Kontinuität und Umbruch in Chinas Geschichte und Gegenwart

Izabella Goikhmann & Barbara Herrmann (FU Berlin):

Ernährungssicherheit als Staatsaufgabe: von der späten Qing-Zeit zur Guomindang (Abstract)

In der späten Qing-Zeit und in den Anfangsjahren der Republik China wurde die Ernährungssicherheit durch gemeinsame Initiativen von Lokaleliten in Zusammenarbeit mit anderen, auch ausländischen, Akteuren organisiert. Auf der praktischen Ebene ist einerseits bis in die 1920er Jahre eine Kontinuität zur Kaiserzeit zu beobachten. An der Gewährleistung der Ernährung waren die gleichen Akteure – u.a Händler, Wohlfahrtsgesellschaften und Auslandschinesen – beteiligt wie im vorgegangenen Jahrzehnten: Zum Einen verfügten sie über praktisches Know-how, zum Anderen über verlässliche Netzwerke und materielle Ressourcen. Andererseits stellt die Gründung der Regierung der Einheitsfront im Jahr 1923 in Guangdong einen partiellen Umbruch dar und zwar in zweierlei Hinsicht: Der erste Umbruch ist in der Veränderung der Führungspositionen zu sehen: Nach 1923 trat die Guomindang als Organisator der Hungerhilfe auf, wodurch sie sich den Ruf einer legitimen und kompetenten Macht verschaffte. Ein weiterer Umbruch betraf die Auffassung von Ernährungssicherheitsproblemen: Waren in den 1910er Jahren punktuelle Hilfeleistungen beim Auftreten von Nahrungsengpässen der Regelfall, fand seit Anfang der 1920er Jahre angestoßen durch ausländische Akteure, v.a. Missionare, ein Umdenken statt. Die Ernährungssicherheit wurde nun als eine der wichtigsten Staatsaufgaben begriffen: Ad hoc Initiativen sollten durch langfristige Veränderungen von Infrastruktur und neue landwirtschaftliche Programme ersetzt werden. Diese Überlegungen waren grundlegend für die Reformen, die während der Nanjing-Dekade folgten.

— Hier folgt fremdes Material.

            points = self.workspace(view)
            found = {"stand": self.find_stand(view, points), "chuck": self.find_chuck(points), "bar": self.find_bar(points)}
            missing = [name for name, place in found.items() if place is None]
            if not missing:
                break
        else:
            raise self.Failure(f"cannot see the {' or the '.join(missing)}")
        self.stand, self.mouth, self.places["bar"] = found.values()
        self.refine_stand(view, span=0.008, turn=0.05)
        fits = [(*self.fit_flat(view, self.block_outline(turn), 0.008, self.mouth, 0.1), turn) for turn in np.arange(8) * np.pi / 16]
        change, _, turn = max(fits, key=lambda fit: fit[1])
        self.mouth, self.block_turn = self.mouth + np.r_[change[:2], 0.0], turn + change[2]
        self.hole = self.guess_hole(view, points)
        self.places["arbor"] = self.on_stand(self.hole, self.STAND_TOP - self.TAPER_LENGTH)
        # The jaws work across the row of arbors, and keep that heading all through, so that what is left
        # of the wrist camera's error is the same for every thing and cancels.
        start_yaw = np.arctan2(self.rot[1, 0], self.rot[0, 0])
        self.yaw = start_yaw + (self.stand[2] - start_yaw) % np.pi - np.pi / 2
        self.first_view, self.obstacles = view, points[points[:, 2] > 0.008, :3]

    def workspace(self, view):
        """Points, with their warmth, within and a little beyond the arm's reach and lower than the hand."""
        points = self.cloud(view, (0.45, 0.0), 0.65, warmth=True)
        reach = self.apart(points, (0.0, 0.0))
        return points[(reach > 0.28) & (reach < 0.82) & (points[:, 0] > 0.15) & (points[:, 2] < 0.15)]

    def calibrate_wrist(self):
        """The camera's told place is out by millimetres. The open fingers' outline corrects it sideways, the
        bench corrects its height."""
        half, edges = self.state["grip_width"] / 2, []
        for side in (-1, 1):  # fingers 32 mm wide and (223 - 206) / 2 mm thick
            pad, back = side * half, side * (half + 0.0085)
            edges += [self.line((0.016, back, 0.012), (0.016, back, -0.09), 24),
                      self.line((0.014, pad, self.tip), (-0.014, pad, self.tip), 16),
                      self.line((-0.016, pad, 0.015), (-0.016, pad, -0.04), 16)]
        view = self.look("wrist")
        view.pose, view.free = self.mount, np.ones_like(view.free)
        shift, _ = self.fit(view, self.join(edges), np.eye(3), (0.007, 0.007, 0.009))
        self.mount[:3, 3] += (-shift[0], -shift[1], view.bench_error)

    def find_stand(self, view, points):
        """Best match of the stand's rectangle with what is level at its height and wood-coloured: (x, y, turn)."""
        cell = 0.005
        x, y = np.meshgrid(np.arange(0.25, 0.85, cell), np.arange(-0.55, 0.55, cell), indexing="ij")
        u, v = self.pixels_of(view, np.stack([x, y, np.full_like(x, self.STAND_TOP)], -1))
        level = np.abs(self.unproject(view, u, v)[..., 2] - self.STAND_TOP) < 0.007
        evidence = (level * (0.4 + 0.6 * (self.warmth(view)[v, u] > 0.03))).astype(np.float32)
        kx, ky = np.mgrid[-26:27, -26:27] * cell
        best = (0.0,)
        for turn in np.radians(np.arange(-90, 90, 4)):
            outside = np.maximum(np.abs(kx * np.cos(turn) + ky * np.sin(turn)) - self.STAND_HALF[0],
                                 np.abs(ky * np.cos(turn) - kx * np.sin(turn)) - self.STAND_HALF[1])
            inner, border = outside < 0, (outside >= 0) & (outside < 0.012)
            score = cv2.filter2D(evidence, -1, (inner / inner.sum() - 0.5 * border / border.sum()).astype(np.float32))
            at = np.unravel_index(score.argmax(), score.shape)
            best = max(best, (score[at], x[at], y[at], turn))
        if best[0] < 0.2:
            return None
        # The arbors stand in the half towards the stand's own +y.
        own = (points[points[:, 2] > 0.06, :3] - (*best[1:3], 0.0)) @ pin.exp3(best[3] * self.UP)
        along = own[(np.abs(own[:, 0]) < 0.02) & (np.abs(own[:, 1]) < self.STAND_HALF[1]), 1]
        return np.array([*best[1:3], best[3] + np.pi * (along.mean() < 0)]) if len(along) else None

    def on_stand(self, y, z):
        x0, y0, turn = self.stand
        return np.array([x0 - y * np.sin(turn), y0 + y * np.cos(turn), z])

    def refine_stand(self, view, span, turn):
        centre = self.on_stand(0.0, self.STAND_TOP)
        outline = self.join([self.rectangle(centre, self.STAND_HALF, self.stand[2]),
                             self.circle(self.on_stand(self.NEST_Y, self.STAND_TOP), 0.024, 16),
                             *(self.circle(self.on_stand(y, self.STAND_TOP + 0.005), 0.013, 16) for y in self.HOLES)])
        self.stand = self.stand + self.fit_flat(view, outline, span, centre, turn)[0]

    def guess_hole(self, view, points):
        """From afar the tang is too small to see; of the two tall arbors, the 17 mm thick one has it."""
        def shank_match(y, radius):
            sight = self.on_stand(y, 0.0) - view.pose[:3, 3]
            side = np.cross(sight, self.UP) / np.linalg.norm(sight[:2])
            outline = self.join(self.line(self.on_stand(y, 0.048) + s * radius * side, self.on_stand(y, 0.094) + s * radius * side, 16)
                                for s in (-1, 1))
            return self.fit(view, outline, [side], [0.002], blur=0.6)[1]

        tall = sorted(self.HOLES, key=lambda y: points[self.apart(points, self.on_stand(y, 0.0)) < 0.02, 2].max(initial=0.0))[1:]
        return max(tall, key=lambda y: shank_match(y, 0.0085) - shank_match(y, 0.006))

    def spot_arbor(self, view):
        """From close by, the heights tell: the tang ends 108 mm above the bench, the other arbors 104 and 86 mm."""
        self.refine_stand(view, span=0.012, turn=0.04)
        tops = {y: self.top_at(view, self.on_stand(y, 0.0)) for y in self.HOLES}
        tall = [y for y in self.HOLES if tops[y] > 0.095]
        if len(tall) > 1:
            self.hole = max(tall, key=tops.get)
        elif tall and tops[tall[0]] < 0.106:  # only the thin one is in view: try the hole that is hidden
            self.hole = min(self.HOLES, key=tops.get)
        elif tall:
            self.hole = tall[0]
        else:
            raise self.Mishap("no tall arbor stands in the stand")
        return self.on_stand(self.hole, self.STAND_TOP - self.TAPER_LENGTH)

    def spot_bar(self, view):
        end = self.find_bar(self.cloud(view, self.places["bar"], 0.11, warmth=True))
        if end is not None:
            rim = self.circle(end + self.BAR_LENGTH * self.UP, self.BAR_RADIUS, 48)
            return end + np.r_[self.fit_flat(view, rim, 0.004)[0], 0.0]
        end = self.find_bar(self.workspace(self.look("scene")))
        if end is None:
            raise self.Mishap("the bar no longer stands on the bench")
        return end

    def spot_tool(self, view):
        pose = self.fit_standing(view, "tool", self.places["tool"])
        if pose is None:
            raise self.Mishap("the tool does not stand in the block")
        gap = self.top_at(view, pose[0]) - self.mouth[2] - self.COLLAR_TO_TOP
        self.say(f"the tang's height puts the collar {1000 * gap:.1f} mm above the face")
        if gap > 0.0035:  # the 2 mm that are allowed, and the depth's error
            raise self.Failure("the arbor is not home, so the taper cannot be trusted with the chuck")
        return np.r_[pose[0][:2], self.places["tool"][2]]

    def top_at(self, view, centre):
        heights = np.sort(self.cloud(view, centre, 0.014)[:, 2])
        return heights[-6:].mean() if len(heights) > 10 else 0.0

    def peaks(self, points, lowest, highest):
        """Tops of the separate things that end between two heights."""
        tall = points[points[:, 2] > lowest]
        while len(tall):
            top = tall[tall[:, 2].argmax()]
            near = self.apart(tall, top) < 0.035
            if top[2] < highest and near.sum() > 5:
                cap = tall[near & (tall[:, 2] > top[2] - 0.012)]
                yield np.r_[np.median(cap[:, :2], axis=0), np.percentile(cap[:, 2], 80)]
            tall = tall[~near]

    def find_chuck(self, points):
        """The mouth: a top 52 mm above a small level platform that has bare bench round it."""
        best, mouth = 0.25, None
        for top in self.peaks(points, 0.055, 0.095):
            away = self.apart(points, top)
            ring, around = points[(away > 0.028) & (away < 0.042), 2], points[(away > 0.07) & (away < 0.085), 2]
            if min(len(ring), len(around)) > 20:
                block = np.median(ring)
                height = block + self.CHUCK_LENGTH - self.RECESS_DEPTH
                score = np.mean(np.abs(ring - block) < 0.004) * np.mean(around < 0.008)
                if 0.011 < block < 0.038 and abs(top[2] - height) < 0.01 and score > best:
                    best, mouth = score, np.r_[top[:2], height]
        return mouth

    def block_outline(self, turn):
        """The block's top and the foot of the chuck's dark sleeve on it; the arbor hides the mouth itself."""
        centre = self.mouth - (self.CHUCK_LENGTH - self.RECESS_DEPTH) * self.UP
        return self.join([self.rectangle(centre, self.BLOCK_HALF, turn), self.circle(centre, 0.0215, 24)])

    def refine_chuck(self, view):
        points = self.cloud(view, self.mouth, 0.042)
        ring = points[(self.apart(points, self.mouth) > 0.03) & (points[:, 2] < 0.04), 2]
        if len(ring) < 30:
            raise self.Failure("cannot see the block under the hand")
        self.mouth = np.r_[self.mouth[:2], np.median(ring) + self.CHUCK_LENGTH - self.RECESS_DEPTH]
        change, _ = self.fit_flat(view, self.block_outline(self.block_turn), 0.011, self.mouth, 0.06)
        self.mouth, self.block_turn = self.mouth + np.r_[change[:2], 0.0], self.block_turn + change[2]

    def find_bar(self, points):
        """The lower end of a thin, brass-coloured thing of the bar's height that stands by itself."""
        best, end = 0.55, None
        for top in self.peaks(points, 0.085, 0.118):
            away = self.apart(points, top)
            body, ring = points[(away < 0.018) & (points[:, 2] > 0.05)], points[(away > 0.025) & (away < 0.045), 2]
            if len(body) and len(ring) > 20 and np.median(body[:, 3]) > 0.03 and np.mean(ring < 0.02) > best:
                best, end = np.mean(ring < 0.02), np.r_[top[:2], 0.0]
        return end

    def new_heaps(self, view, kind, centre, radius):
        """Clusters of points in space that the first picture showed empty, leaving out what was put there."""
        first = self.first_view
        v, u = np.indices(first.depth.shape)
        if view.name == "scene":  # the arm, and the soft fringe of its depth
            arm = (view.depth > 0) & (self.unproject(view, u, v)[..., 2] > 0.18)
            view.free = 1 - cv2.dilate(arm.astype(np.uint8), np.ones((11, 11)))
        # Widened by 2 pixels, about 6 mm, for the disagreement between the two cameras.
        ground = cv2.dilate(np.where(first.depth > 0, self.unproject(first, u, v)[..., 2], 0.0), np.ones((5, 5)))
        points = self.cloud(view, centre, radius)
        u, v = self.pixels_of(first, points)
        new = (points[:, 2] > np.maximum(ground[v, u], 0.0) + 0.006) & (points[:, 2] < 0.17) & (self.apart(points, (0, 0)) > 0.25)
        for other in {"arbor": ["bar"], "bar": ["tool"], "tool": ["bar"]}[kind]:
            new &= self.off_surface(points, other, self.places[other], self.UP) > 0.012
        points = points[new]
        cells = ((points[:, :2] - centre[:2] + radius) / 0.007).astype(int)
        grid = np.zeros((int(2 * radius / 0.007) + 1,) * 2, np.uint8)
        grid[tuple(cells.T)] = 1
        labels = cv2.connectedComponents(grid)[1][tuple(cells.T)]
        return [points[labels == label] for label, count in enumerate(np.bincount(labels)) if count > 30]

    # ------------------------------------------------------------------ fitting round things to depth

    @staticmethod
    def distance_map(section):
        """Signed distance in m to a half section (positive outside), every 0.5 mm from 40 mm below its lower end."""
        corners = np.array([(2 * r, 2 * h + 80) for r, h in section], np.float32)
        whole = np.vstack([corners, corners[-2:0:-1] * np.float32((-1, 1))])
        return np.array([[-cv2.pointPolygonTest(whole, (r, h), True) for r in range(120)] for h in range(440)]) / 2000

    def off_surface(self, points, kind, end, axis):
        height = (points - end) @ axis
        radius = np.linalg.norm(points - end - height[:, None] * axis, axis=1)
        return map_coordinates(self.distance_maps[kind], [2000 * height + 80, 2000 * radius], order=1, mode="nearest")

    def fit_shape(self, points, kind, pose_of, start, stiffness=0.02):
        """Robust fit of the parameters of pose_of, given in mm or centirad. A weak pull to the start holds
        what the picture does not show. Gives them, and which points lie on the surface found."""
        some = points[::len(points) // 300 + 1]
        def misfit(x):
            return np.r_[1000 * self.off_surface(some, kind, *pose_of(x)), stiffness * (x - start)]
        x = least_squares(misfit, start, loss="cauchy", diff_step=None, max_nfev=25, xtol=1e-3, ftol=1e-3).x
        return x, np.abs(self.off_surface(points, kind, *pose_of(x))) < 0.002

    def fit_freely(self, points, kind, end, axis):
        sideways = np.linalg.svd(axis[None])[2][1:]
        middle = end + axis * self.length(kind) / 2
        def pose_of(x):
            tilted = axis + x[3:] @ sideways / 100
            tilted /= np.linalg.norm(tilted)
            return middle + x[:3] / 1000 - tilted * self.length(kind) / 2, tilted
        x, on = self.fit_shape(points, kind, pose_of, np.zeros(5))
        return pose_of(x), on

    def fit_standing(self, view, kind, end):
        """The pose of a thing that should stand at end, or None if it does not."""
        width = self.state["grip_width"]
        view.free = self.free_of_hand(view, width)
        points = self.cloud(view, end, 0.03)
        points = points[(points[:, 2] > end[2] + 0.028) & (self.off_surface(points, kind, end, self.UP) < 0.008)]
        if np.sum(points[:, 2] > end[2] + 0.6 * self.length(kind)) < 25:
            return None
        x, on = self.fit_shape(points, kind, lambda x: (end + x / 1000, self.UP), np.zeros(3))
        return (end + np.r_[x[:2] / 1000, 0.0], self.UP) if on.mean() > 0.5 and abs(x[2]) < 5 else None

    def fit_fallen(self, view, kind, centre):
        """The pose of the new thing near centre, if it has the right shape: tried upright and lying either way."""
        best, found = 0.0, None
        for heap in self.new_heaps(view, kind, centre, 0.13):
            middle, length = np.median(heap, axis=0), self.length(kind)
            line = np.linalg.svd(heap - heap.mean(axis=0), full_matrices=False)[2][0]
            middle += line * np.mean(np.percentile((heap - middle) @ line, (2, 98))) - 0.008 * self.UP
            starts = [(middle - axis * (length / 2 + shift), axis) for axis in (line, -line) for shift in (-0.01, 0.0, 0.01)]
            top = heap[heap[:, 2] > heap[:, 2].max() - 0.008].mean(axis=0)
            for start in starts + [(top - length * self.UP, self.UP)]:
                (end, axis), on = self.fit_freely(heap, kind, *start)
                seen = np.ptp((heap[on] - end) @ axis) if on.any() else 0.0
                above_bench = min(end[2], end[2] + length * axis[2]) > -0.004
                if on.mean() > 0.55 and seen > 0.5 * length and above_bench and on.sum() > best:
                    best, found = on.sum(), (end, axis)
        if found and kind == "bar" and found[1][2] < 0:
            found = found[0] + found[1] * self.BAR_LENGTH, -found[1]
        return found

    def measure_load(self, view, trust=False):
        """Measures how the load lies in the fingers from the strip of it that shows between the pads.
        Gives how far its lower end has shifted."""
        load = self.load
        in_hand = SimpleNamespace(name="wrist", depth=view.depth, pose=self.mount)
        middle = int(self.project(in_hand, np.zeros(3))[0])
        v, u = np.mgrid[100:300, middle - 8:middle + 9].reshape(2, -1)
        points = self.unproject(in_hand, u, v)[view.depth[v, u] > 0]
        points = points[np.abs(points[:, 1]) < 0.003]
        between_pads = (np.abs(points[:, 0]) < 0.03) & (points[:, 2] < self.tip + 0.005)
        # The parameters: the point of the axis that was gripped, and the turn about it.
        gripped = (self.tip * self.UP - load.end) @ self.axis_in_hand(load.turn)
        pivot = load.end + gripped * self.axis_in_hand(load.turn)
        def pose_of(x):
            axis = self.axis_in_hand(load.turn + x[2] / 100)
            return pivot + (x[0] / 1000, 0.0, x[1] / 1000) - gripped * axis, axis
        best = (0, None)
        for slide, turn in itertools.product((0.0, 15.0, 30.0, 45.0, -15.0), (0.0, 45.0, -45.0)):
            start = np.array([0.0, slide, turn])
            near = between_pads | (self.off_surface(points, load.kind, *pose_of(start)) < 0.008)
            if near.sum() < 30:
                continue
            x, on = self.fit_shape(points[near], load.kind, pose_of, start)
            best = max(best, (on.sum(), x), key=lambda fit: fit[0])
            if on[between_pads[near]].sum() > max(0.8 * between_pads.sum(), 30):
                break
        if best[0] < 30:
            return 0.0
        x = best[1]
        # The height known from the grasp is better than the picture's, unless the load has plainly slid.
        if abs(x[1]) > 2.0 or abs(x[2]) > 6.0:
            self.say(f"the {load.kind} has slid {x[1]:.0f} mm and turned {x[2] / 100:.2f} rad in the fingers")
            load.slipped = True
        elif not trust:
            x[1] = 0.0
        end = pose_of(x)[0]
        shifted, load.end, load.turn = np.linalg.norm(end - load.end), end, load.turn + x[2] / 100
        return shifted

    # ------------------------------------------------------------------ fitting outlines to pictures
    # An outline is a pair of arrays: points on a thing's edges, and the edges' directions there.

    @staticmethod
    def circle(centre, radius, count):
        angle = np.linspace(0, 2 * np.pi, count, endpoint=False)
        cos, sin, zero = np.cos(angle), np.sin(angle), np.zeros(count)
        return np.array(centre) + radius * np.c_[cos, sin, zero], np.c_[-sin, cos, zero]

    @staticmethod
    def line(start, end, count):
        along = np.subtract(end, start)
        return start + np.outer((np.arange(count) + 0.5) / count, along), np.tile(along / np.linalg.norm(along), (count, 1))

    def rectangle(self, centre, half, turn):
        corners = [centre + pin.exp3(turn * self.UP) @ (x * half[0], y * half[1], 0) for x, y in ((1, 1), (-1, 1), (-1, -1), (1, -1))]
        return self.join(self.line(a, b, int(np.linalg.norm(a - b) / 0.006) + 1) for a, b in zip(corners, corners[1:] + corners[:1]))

Das Ziel dieses Vortrags ist, eben diese Kontinuitäten und Brüche am Beispiel der Provinz Guangdong aufzuzeigen. Die Provinz Guangdong gehört nicht zu den Provinzen Chinas, die oft von verheerenden Hungersnöten betroffen waren. Trotz des fruchtbaren Bodens war Guangdong jedoch seit der Ming-Dynastie Jahr für Jahr auf externe Reislieferungen angewiesen. Gerade die Regelmäßigkeit, in der die Nahrungsengpässe vorkamen, erlaubt es, die Kontinuitäten und Brüche in der Gewährleistung von Ernährung zu untersuchen.